Research

Machine Learning Applied to Coma Neuroscience

We use state-of-the-art machine learning methods leveraging multimodal healthcare data with the goal to improve prediction, diagnosis, and prognostication in acute neurological emergencies. We are developing methods that can integrate time-series data (EEG, EKG, blood pressure, intracranial physiology) with electronic health record data and neuroimaging studies to uncover new insights about the mechanisms of neurological recovery after acute brain injury that can support clinical decision-making.

Convolutional neural networks can help decode which features from individual EEG snapshots are most relevant for predictions. We string together the CNN data using long short-term neural networks to capture the longitudinal evolution of EEG data during consciousness recovery from coma after acute brain injury with the goal of providing real-time brain injury severity predictions (MRI: purple indicates more severe injury).

Quantitative Brain Imaging Models

We utilize quantitative structural brain MR imaging techniques to identify patients more likely to recover consciousness from traumatic or non-traumatic coma as well as post-traumatic epilepsy. We collaborate very closely with UCSF radiology, neurology, and neurosurgery teams at ZSFG and UCSF Medical Center in developing protocols and performing quantitative analysis of high-resolution data.

MRI representing the brain regions most commonly injured after cardiac arrest. Areas colored in yellow indicate more severely injured areas (data from 50 patients undergoing MRI - diffusion-weighted imaging). Collaboration with J. Talbott, MD, Ph.D., Shital Gandhi, MD, and Evan Calabrese, MD, Ph.D. (UCSF Radiology).

Automated parcellation of brain structures allows for rapid and unbiased quantification of brain injury.

Brain Injury pattern after cardiac arrest for patients with poor (A) and good (B) outcome

Coma & Critical Care Neurophysiology (Arrest, TBI, and Stroke)

We employ invasive and non-invasive brain monitoring for critically ill patients with coma, cardiac arrest, traumatic brain injury, stroke, epilepsy, or those at risk for neurological deterioration. We focus on continuous EEG monitoring modeling as well as combining scalp EEG data analysis with intracranial EEG (ECoG), cerebral blood flow, brain oxygenation, and intracranial pressure trends. Our group also has experience delivering auditory task experiments in comatose subjects in the critical care environment to identify if neural responses to these tasks predict the likelihood of consciousness recovery.

Neural State Dynamics Predict Acute Coma Recovery

t-SNE map of more than 50,000 hours of EEG data for 1,038 comatose cardiac arrest patients: different EEG signatures are associated with various degrees of brain edema severity on MRI. Each dot represents 6h of EEG data and the distance between dots indicates how different the EEG data within every 6 hours are from each other. The limited overlap between clusters indicates that there are well-defined EEG phenotypes (each color represents an EEG phenotype). Coma recovery likelihood varies across phenotypes and patient transitions between phenotypes are predictive of coma recovery.

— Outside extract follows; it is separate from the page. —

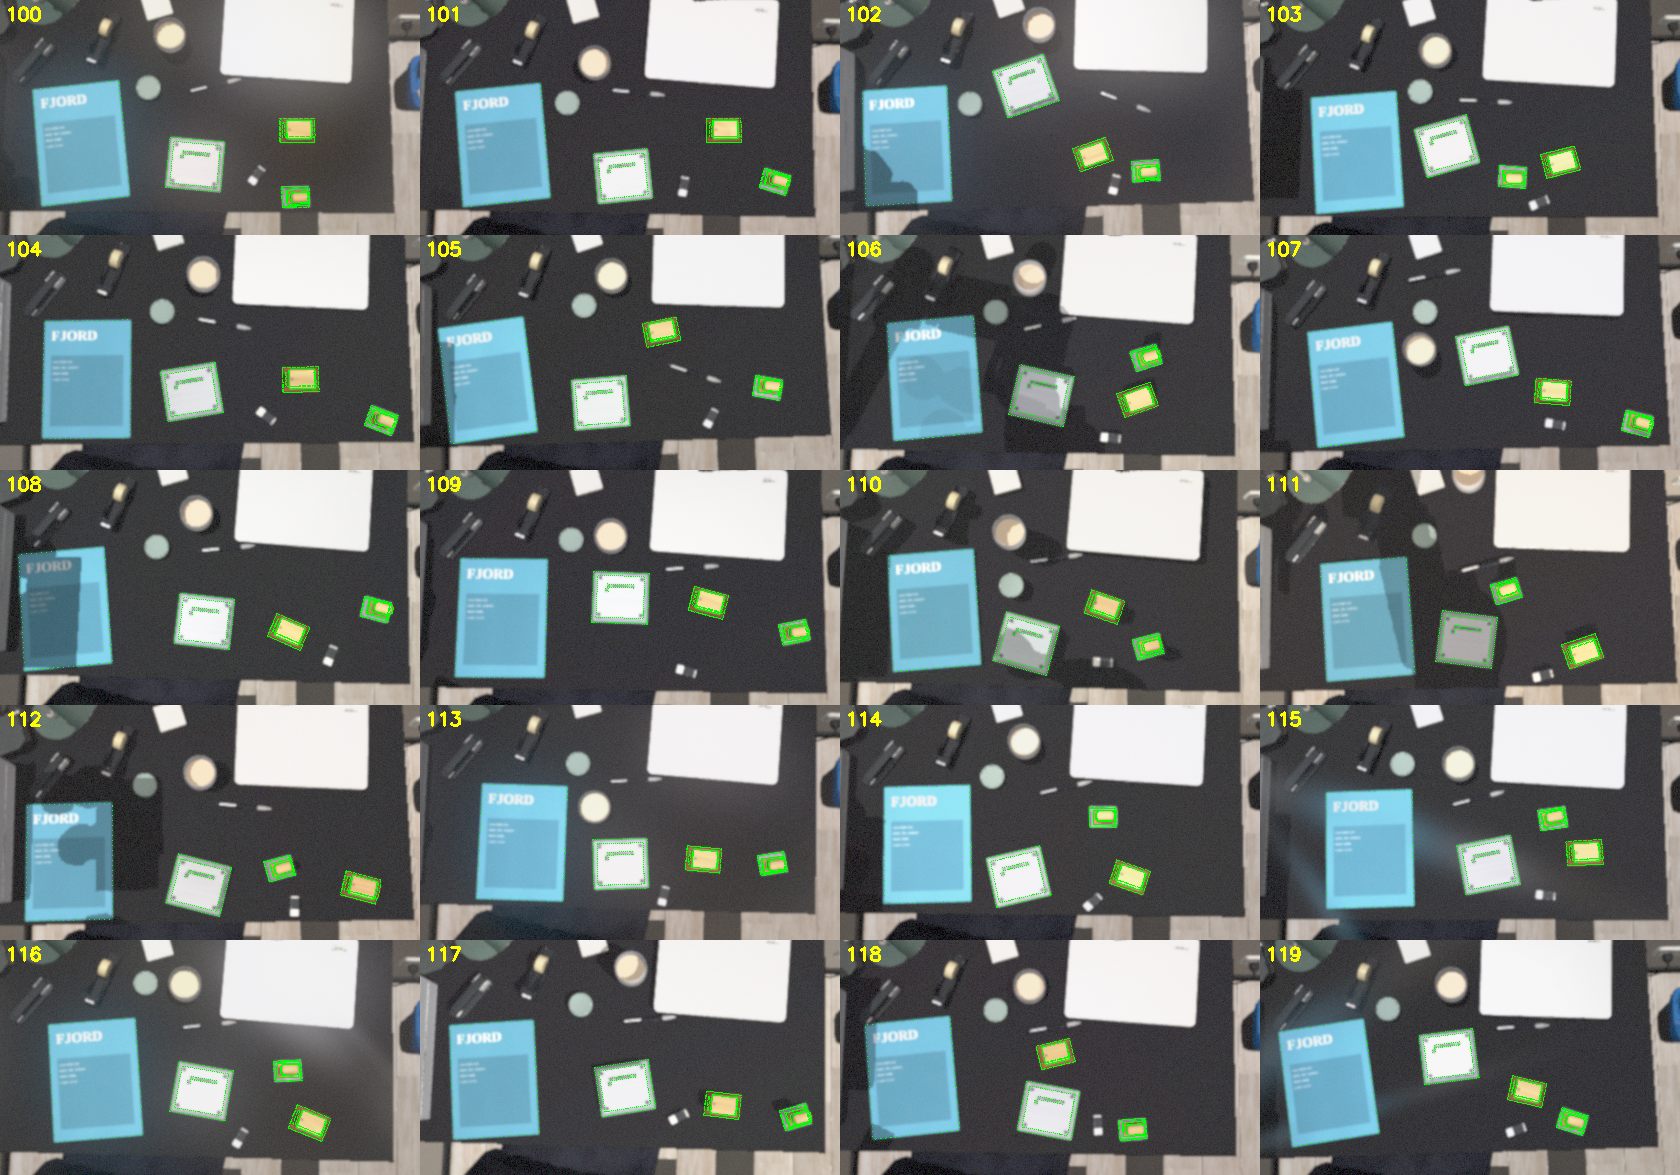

Chord diagrams demonstrating longitudinal neural state transitions for 1,038 acutely comatose cardiac arrest patients (EEG based). Transition dynamics in the first 84h after cardiac arrest varies between patients recovering from a coma (left) and those with poor neurological outcomes (right). Patients who recover from coma are primarily stationary on higher entropy states, but the transition to and from seizure (green and orange) and burst suppression (blue) states can be observed in specific time windows. The raw EEG and spectrogram shown are representative of a high entropy state (left) and burst suppression and seizure state (right).

Spreading Depolarizations in Traumatic Brain Injury

Traumatic brain injury can trigger spreading depolarizations (three spreading depression events are shown above traveling across five intracranial electrodes). This is a massive neurophysiology phenomenon with ultra-slow brain waves that are associated with worse outcomes and are likely a source of secondary injury to the brain. These waveforms can only be recorded with invasive brain monitors and special amplifiers.

Detecting Responses to Sound and Music In Comatose Patients

**Neural processing of auditory responses to novel stimuli** (red) versus deviant (blue) and standard (gray) sounds in an epilepsy patient with multiple intracranial depth electrodes placed. The data shown represent electrodes targeting the left superior temporal gyrus (LAT). The brain tends to have a more pronounced response, i.e. higher amplitude, to salient complex sounds (e.g. telephone ringing) than low complexity tones (e.g. white noise). These higher-order neural responses can also be identified in non-invasive surface EEG for patients in a coma who recover consciousness.

Tackling Disparities in Neurological Care

Severe acute brain injury often affects the most vulnerable populations in our society. We strive to design and implement equity-relevant and inclusive research that will advance the care of all patients we serve. We are specifically evaluating the effects of cardiac arrest related to substance use related overdose with the goal of identifying best practices for accelerating neurological recovery after cardiac arrest.